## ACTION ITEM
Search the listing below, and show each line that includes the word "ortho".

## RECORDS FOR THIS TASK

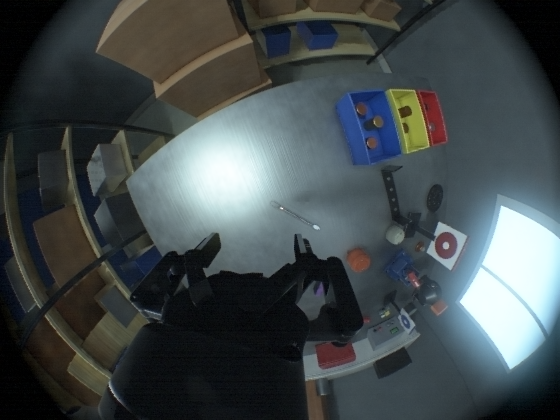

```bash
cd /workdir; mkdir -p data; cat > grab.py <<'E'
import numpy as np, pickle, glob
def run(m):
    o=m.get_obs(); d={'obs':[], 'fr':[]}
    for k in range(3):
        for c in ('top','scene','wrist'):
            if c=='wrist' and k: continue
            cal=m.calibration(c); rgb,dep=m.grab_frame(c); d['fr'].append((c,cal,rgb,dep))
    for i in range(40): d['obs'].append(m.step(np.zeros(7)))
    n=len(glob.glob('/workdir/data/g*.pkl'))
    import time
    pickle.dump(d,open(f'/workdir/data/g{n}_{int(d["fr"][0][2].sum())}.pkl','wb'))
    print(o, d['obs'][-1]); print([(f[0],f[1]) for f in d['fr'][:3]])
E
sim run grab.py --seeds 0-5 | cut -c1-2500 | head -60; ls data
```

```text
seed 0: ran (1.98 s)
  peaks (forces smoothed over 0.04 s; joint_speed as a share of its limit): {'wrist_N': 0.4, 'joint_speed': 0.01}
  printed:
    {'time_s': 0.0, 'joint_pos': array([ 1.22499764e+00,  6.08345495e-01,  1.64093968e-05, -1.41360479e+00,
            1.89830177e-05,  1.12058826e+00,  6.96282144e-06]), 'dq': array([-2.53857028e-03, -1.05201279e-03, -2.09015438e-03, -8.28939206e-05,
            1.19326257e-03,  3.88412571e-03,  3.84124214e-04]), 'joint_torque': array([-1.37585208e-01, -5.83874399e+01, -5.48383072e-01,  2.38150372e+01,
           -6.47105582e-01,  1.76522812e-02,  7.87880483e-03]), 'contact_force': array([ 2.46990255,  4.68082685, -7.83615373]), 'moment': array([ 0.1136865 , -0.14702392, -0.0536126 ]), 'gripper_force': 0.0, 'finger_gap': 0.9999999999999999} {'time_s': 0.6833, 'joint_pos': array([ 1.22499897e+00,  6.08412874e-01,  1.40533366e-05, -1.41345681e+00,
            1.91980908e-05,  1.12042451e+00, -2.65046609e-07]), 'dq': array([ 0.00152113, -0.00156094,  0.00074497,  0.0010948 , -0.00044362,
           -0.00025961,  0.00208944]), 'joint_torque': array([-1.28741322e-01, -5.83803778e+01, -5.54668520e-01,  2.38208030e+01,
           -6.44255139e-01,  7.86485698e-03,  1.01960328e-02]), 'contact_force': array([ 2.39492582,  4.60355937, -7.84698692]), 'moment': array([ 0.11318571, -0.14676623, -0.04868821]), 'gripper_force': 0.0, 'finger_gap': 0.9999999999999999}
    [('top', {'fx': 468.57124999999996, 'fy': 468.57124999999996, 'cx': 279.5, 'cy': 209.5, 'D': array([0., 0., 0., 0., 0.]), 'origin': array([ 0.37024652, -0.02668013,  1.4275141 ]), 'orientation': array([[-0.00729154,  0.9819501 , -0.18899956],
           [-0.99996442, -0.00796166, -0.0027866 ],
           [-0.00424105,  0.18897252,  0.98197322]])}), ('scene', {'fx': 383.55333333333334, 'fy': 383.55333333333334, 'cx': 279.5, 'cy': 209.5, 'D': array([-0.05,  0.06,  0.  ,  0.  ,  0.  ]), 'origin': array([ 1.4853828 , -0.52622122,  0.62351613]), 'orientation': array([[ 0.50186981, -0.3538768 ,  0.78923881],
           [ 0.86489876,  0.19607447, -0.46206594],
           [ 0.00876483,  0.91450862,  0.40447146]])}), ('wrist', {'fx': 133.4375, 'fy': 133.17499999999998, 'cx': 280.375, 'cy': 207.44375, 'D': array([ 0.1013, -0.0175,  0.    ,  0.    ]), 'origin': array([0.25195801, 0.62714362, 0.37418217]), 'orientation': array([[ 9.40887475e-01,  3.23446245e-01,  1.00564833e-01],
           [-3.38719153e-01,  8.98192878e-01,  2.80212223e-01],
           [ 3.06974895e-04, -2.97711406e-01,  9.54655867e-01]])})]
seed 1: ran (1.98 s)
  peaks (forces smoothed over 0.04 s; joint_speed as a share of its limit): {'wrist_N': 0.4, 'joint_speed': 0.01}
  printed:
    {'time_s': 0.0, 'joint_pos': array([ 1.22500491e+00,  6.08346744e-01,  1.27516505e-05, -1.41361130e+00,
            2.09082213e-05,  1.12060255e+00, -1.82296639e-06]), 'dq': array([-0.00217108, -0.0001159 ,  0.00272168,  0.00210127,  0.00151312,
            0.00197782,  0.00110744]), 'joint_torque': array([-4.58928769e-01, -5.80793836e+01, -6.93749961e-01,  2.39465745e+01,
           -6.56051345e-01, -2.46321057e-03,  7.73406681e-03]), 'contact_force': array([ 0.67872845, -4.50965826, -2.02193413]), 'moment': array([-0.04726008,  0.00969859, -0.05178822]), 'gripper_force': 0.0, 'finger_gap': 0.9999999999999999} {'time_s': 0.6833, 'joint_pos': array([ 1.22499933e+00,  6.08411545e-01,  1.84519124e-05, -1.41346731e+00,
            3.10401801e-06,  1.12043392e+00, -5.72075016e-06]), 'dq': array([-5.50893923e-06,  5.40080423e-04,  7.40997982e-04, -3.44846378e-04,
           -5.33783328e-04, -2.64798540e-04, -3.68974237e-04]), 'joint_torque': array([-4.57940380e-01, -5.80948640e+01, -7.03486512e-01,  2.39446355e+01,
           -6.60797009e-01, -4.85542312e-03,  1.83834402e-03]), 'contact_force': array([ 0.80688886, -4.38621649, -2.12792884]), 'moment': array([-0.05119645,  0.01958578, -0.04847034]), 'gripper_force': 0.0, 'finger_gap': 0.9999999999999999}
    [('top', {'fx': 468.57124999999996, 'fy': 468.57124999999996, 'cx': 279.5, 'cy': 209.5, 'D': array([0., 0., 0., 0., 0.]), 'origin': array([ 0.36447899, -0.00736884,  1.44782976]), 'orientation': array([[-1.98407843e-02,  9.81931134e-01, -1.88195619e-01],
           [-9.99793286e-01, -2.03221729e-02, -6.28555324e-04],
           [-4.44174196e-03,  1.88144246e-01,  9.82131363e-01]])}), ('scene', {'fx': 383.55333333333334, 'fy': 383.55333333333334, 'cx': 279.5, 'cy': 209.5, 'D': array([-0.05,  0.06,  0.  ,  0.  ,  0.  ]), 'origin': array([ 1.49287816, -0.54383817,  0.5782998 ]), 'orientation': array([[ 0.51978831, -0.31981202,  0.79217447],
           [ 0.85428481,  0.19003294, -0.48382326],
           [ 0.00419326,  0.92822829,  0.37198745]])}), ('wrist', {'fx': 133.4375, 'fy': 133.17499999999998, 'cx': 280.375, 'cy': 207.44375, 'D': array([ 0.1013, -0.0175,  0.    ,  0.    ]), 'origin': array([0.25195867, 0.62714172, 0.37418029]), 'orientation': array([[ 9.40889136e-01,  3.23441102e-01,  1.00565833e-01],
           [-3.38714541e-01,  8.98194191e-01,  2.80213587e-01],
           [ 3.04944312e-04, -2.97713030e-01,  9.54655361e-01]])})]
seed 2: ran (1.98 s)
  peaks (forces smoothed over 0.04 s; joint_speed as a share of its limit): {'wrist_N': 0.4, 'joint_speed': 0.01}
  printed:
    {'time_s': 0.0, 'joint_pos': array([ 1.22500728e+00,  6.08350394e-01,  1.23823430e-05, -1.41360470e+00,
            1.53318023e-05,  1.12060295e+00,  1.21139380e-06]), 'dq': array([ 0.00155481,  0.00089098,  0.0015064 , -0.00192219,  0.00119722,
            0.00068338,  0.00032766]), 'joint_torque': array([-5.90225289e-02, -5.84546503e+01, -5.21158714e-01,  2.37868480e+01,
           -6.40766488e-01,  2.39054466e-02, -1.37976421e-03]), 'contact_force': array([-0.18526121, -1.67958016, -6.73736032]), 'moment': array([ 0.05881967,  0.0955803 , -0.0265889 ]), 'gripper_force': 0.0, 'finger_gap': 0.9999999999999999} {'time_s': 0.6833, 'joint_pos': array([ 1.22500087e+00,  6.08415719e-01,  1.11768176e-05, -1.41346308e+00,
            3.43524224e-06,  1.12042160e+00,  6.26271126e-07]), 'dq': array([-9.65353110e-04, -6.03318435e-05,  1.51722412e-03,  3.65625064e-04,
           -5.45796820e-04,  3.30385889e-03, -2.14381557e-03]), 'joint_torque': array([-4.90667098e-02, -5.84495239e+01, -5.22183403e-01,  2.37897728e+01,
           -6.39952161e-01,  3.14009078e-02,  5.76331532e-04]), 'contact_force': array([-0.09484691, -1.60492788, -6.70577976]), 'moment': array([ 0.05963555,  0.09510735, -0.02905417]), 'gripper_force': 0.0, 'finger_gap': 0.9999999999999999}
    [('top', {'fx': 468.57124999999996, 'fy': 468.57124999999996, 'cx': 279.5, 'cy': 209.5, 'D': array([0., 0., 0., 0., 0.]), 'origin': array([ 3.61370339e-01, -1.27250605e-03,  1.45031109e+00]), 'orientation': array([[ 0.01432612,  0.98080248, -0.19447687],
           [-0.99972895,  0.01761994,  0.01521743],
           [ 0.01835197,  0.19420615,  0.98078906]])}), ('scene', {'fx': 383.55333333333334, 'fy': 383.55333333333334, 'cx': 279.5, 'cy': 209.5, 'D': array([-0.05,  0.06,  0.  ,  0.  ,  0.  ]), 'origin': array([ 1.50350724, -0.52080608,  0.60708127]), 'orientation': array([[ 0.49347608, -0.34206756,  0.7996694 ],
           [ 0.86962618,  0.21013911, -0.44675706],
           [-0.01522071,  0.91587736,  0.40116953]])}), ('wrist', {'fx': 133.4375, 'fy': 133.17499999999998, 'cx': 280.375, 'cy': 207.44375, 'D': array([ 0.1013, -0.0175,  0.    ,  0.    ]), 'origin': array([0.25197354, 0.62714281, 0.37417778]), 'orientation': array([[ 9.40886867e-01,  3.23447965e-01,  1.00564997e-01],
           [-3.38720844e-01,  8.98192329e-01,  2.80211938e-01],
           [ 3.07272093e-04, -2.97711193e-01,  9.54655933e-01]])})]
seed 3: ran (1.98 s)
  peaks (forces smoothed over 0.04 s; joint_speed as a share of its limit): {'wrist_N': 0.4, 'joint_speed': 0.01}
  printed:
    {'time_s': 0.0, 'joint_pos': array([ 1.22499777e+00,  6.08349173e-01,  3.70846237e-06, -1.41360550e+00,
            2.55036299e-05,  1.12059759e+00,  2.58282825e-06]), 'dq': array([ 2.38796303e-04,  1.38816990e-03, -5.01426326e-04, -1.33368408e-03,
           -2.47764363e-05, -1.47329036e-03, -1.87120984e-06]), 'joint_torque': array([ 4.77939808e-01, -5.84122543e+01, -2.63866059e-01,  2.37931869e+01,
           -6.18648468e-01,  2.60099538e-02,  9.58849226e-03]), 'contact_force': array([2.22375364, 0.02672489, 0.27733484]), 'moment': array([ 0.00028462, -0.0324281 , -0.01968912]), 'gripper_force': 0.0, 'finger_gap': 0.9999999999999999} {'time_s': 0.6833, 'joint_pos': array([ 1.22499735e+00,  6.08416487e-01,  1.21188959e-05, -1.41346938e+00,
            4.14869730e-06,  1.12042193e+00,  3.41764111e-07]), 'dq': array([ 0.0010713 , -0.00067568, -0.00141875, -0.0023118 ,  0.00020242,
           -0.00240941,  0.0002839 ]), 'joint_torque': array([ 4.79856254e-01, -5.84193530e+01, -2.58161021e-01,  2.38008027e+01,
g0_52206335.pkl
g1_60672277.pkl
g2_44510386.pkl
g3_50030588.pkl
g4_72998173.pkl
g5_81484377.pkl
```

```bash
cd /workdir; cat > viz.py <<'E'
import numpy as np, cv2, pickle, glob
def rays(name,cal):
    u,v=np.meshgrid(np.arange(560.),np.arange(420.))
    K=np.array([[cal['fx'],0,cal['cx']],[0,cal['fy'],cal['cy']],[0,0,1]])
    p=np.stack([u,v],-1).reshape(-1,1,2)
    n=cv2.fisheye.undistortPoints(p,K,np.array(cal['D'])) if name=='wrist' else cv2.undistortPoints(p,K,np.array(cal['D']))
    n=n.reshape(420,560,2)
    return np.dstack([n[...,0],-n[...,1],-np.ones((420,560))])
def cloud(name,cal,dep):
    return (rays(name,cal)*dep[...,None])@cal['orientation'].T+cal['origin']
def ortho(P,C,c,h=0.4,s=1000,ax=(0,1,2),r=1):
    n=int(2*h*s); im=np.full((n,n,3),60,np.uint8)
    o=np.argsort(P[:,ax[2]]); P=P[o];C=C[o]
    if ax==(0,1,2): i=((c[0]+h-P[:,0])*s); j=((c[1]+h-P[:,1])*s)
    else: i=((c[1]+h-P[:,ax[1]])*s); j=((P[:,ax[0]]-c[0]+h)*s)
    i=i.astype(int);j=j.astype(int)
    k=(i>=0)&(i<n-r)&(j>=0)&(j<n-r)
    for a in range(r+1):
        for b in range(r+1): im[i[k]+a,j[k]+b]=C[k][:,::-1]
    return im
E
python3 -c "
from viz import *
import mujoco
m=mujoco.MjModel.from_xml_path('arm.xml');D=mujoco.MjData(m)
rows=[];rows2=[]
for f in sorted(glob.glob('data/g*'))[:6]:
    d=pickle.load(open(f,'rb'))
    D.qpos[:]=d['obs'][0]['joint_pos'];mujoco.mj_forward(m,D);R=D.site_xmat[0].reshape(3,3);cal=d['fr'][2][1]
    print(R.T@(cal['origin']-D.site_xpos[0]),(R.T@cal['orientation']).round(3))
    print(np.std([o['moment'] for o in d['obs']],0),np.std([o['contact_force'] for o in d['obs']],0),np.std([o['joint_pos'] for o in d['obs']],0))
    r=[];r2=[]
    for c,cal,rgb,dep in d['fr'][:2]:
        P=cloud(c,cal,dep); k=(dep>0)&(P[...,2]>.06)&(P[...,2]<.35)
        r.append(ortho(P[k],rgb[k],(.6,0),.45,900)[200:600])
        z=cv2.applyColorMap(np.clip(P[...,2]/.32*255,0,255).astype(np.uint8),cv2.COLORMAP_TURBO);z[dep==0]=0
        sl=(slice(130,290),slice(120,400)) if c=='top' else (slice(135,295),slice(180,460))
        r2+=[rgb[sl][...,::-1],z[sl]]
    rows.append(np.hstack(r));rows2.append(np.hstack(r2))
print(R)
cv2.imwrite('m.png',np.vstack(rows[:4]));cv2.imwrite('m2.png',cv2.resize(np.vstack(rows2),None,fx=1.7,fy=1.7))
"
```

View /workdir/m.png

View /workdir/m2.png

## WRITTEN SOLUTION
def ortho(P,C,c,h=0.4,s=1000,ax=(0,1,2),r=1):
        r.append(ortho(P[k],rgb[k],(.6,0),.45,900)[200:600])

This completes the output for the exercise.